Der Widerruf der Approbation ist ungeachtet dessen, dass er einen erheblichen Eingriff in die Berufsfreiheit des Klägers (Art. 12 Abs. 1 GG) darstellt, auch im Übrigen nicht unverhältnismäßig. Im vorliegenden Fall sind die Voraussetzungen für den Widerruf der Approbation wegen Unwürdigkeit erfüllt, sodass sich die Verhältnismäßigkeit des Eingriffs aus der vom Gesetzgeber selbst getroffenen Wertung ergibt (vgl. BVerwG, Urt. v. 28.4.2010 - 3 C 22.09 -, juris Rn. 16). Eine Beschränkung der Approbation, also deren Teilwiderruf, ist nicht möglich, was sich zwingend aus dem Begriff der Approbation ergibt. Der Gesetzgeber hat dem Grundsatz der Verhältnismäßigkeit dadurch Rechnung getragen, dass er unter anderem für den Fall eines Widerrufs der Approbation die Möglichkeit eröffnet hat, einen Antrag auf Wiedererteilung der Approbation zu stellen und ggf. zunächst eine Erlaubnis zu einer erneuten Ausübung des ärztlichen Berufs nach § 8 BÄO zu erhalten (vgl. VG München, Urt. v. 3.12.2015 - M 16 K 14.3422 -, juris Rn. 21 ff.).

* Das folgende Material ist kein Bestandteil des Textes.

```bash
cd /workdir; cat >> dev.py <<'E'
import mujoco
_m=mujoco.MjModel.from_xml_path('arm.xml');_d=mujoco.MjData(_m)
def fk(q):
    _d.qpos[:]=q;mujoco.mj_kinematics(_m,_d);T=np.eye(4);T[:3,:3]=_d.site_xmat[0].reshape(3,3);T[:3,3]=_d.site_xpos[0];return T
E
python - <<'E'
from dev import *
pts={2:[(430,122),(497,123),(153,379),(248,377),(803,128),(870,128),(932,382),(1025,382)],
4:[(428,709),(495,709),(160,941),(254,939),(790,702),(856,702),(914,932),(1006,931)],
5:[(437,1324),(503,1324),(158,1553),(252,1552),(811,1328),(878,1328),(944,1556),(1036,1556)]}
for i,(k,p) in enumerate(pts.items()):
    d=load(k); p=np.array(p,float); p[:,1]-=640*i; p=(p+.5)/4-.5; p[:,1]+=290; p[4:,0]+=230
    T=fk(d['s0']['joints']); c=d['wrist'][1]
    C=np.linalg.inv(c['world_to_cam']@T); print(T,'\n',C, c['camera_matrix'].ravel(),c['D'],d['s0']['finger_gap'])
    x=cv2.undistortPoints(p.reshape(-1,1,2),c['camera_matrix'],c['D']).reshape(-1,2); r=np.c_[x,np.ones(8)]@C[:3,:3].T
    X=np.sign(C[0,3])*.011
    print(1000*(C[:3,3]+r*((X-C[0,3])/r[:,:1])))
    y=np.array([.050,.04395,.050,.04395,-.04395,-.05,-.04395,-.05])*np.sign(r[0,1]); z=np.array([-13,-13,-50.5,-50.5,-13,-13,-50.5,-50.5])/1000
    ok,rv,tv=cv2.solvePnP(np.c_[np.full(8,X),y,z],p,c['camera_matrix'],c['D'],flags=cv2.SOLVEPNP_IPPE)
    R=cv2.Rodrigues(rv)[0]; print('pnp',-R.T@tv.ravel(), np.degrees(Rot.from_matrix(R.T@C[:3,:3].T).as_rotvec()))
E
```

Ergänzend wird gemäß § 117 Abs. 5 VwGO auf den angefochtenen Bescheid Bezug genommen, dem der Einzelrichter in Gänze folgt.

Die Kostenentscheidung beruht auf § 154 Abs. 1 VwGO.

Die Entscheidung über die vorläufige Vollstreckbarkeit folgt aus § 167 VwGO i.V.m. §§ 708 Nr. 11, 711 ZPO.